Il y a donc des répercussions, qui peuvent s’avérer plus ou moins graves selon la situation.

La conséquence la plus extrême est peut-être qu’un enfant de parent alcoolodépendant devienne lui-même alcoolique par la suite. Addiction Info Suisse (2004) estime que cette probabilité est six fois plus élevée pour ces enfants que pour ceux qui ne sont pas touchés par le problème d’alcoolisme au sein de leur famille proche. Chabrol (1995) citant Jesse (1989) explique à ce propos :

Les perturbations des familles addictives peuvent conduire à la consommation de toxique par les enfants par les troubles du développement qu’elles induisent mais aussi par un mécanisme spécifique d’apprentissage social : "exposés à l’abus de toxique quotidien, ils peuvent en venir à compter sur les pratiques addictives plutôt que sur les autres pour soutenir un moi vide et solitaire" (p.82).

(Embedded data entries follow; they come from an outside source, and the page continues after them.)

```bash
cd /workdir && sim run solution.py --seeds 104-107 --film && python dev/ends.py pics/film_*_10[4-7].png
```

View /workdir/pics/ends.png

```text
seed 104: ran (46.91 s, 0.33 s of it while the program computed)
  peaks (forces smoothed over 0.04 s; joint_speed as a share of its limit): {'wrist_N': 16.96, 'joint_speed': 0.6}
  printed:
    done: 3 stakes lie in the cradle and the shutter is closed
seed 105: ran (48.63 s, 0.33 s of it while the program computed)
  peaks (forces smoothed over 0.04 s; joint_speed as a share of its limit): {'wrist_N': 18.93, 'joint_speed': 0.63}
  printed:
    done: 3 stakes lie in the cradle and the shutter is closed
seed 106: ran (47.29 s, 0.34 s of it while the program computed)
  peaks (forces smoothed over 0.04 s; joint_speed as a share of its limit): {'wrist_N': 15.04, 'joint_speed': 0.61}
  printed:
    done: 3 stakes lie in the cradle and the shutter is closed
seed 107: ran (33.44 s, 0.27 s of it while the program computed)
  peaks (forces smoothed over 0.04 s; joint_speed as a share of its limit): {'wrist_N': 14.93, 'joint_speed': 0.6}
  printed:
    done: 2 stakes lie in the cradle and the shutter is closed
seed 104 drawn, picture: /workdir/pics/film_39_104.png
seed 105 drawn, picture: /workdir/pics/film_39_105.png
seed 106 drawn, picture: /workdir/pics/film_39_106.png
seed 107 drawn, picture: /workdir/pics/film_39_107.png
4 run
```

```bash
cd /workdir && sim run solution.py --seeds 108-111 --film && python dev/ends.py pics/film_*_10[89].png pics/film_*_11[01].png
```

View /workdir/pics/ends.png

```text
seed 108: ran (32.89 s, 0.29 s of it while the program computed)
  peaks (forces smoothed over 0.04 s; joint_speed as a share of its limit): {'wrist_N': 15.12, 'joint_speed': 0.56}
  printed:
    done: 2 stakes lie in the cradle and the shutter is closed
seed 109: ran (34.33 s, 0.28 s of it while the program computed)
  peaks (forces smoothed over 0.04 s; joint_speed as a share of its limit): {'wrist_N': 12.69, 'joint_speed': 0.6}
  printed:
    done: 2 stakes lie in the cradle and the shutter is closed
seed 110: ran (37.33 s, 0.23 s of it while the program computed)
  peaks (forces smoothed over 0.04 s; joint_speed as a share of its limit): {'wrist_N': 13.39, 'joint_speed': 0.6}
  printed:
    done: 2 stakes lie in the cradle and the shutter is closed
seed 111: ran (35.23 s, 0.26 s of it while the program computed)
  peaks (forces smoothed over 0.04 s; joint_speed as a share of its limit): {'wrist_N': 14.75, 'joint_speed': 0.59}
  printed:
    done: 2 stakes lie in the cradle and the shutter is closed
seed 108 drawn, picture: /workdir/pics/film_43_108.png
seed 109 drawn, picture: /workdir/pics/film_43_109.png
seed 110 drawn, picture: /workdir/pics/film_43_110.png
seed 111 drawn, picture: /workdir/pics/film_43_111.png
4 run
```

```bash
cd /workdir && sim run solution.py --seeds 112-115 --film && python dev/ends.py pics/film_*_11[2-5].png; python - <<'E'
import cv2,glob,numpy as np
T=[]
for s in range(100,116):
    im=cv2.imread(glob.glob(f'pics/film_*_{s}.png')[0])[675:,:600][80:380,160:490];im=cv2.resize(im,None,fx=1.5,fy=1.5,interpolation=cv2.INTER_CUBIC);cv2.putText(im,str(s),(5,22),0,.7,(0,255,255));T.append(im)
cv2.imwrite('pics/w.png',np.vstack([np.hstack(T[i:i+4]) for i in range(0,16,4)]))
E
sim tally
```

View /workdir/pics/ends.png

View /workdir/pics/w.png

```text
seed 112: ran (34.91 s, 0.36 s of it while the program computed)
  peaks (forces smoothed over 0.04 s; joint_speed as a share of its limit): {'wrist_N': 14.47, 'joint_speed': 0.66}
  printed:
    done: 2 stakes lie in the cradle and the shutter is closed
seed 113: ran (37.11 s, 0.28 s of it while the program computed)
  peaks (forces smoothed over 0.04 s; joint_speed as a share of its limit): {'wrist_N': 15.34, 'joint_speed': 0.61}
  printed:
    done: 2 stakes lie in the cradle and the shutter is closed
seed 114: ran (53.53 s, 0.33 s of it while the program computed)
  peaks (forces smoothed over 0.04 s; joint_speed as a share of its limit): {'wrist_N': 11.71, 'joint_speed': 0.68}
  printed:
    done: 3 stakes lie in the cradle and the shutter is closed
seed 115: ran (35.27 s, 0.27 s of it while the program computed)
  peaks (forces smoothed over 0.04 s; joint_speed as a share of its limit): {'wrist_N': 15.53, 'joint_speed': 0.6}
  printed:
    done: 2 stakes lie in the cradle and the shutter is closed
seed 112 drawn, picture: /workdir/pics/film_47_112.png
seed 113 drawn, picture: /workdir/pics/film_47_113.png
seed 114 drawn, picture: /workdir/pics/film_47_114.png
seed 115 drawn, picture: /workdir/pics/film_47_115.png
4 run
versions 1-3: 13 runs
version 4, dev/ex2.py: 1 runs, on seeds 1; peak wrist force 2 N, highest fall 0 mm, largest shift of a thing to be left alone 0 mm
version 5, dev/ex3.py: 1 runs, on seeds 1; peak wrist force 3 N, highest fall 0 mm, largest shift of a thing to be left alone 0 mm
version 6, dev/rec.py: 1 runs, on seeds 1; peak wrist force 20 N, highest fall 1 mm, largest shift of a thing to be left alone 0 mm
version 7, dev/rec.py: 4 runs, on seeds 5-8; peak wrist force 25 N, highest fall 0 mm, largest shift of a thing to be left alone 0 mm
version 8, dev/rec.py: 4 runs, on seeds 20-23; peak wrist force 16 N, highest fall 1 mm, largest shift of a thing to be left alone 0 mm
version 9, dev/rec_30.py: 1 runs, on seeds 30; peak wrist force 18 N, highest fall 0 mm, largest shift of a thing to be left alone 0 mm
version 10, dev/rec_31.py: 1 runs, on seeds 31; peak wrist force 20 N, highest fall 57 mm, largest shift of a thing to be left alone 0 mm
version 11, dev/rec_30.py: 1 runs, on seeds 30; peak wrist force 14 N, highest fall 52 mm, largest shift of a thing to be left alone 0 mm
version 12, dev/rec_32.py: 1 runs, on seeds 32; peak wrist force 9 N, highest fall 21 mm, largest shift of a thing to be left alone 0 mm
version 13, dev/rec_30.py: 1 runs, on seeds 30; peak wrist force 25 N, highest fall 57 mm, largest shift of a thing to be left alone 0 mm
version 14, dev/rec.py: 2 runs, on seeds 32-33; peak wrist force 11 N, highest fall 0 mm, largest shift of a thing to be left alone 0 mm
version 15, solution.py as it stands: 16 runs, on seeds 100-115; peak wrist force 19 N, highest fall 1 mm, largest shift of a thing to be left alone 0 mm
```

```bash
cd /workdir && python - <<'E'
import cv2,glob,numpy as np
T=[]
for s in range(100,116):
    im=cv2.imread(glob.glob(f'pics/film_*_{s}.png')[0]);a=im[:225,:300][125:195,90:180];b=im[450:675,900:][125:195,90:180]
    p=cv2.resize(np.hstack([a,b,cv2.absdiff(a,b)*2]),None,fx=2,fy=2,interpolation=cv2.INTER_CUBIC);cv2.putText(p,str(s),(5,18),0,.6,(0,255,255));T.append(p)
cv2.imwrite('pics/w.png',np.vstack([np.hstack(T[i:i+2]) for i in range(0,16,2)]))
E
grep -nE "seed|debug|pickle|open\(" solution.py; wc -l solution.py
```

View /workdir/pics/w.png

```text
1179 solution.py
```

Le grand nombre d’enfants tombant à leur tour dans une dépendance à l’alcool a amené des chercheurs à se demander si, hormis les facteurs de déséquilibre, de troubles, d’un manque de repères ou de modèle, il y aurait également une hérédité en jeu. "Bien que l’alcoologie ne puisse prendre position sur le caractère héréditaire de la maladie, toutes les recherches s’accordent à montrer qu’un très grand nombre d’alcooliques (70 à 90%) ont un ou deux parents alcooliques" explique Monjauze (2000, p. 51). Chabrol (1995), lui, dit qu’ "une hétérogénéité de transmission génétique a été constatée suggérant l’existence de formes d’alcoolisme qui pourraient être au moins modérément transmissibles héréditairement" (p.83).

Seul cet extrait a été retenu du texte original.